A compendium of amusing anecdotes concerning the weekly exploits of the Black Aces Hockey Club, as penned by team scribe and defender Jeff McCartney.
Thursday, October 19, 2017
Aces Give Thanks
Local hockey team the Black Aces celebrated Canadian Thanksgiving this past week by giving away a big lead against rivals the Bloor Battlers.
Up 5-1 in the second, the blackshirts somehow decided that they were uncomfortable with such a commanding lead and generously gave 4 straight goals back to the enemy. After the game, team Buddhist Monk Paul M was pleased with the result:
“Earthly possessions will only negatively impact ones karma and should be shunned whenever possible” said Mike through a thick haze of “incense” . “The Aces followed the dharma beautifully tonight by letting go of a 4 goal lead. The game resulted in a perfectly balanced state, as you can see. We are on the correct path.”
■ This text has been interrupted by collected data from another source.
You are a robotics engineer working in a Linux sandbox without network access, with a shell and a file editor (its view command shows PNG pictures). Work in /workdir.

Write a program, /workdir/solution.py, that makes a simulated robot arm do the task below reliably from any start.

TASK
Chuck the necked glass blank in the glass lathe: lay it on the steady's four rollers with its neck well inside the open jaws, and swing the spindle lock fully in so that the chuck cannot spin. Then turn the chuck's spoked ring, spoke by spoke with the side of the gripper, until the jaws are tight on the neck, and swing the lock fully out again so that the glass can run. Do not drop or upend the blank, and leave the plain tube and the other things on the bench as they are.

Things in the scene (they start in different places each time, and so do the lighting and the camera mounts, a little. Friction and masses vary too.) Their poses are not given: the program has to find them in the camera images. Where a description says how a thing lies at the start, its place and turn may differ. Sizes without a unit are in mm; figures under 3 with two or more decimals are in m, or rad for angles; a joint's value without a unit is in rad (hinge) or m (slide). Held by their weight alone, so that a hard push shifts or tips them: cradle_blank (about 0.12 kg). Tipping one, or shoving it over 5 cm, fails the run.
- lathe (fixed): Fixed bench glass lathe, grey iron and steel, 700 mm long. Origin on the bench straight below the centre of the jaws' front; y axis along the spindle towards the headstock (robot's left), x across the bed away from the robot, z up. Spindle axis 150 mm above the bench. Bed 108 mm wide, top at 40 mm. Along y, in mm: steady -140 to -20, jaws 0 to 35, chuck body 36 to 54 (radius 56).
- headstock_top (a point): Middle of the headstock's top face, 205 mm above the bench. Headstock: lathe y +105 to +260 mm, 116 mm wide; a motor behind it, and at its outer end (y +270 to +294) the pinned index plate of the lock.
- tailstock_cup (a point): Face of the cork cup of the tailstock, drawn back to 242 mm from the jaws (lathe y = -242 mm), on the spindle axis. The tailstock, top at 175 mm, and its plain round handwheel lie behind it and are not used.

Other players saw things a little differently. Team psychoanalyst James D provided his post-game analysis in a series of numbered tweets:
1. Stunning turnaround on the ice tonight at the PWA. Black Aces self-sabotaged a sure win, possibly due to unresolved father issues. #WTF
[many tweets later]
38. In conclusion, I believe only an extended round of weapons-grade Seratonin Re-uptake Inhibitors and beer will lift the team out of this depression. I’ll be recommending this course of action and writing all Aces a script for SRIs ASAP #iheartbigpharma
Team guitar technician Mike K wasn’t so sure about James’ analysis. “This is all because we missed training camp” said Mike “We didn’t set the tone for the season by getting obliterated on the golf course together before the season began. Every good team knows this is mandatory. All the best teams do it, it’s a Canadian tradition. I’m doing my best to put together a better-late-than-never camp but the weather isn’t cooperating. We may have to get obliterated on the ski hill instead. Or head down to our southern headquarters in Bucarias, Mexico, just as soon as hurricane season ends.”
Aces goals were meaninglessly provided by Ralph, Joe D, new guy Martin, Rich and Pete S.